Se não existir uma razão de ser, que se expresse em ações qualificadoras da realidade, a partir do conhecimento desta realidade, para que serve o conhecimento em si? Que valor ele tem? Que valor haverá na busca de qualificação das capacidades de compreensão da natureza humana ou do controle de seus desvios?

Vejam: uma criança mimada pode se tornar um adulto que se imagina capaz de tudo, sem limitações e sem responsabilidades para com as implicações de seus atos. Disso pode resultar um psicopata com ausência de valores éticos e morais, incapaz de enxergar o sofrimento alheio, de entender e partilhar a dor dos outros.

Neste sentido, a impunidade às atitudes ostensivamente inadequadas tende a alimentar fantasias infantis e sensações de onipotência que podem distorcer a tal ponto a percepção de mundo que leve adultos fragilizados, prisioneiros de tais debilidades, a agir como monstros.

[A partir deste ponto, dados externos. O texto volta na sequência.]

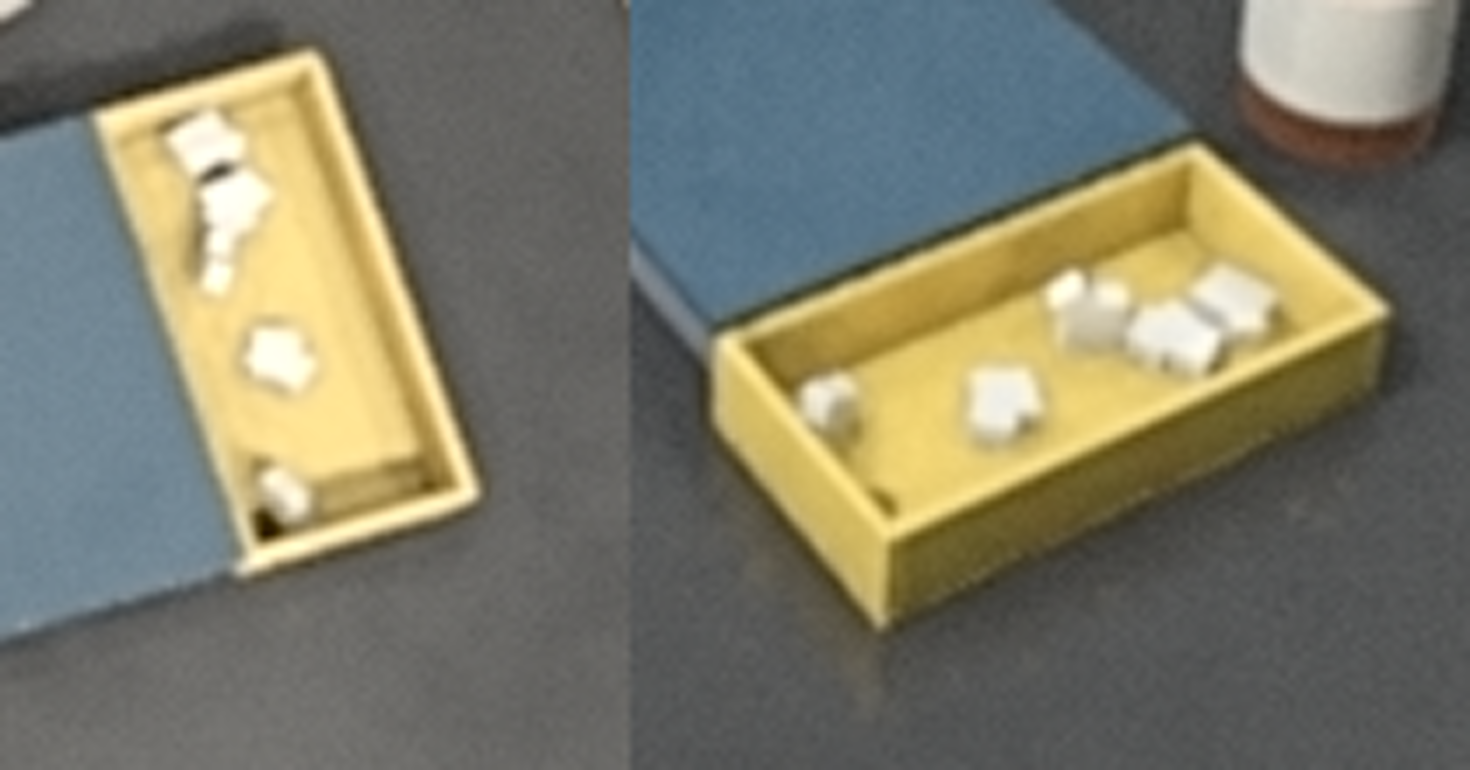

A impunidade, portanto, tende a ser pedagogicamente destrutiva sob o ponto de vista social. Ela pode gerar abominações que, nos piores bandos, tendem a se expandir no frenesi de psicóticos em busca de atenção, reconhecimento e prêmios. Nestes ambientes, quanto mais tresloucada a audácia, maior o destaque e a possibilidade de ascensão no rebanho dos bajuladores que assim se juntam em torno de qualquer mito.

O que fazer, então?

Aqui a hipótese é de que podemos assumir e disseminar cobranças de posições adultas, maduras, com relação aos que fomentam a crise, sejam eles conscientes ou não, das implicações de seus atos. Isto também exige acordo e respeito aos limites constitucionais impostos pelo contrato social que nos organiza como nação. Nesta perspectiva, a maturidade do país dependerá do enquadramento e da correção daqueles que, por convicção ou limitação adolescente, não conseguem entender que precisamos de vacinas, de auxílio emergencial, de políticas públicas e abertura de processos de impeachment, ao embalo dos gritos de "Fora Bolsonaro".

Em outras palavras, é chegada a hora da generalização de ações como aquelas que pais e mães utilizam para a formação de crianças e adultos minimamente responsáveis. Trata-se, essencialmente, de motivar o povo brasileiro a contribuir, em todos os níveis, para a correção e o desenvolvimento tardio daquelas crianças mimadas que hoje nos envergonham e assustam, ocupando espaços tão relevantes da vida pública nacional.

A música que nos embala, de Carlos Hahn: Eu quero de volta meu país.

* Este é um artigo de opinião. A visão do autor não necessariamente expressa a linha editorial do jornal Brasil de Fato.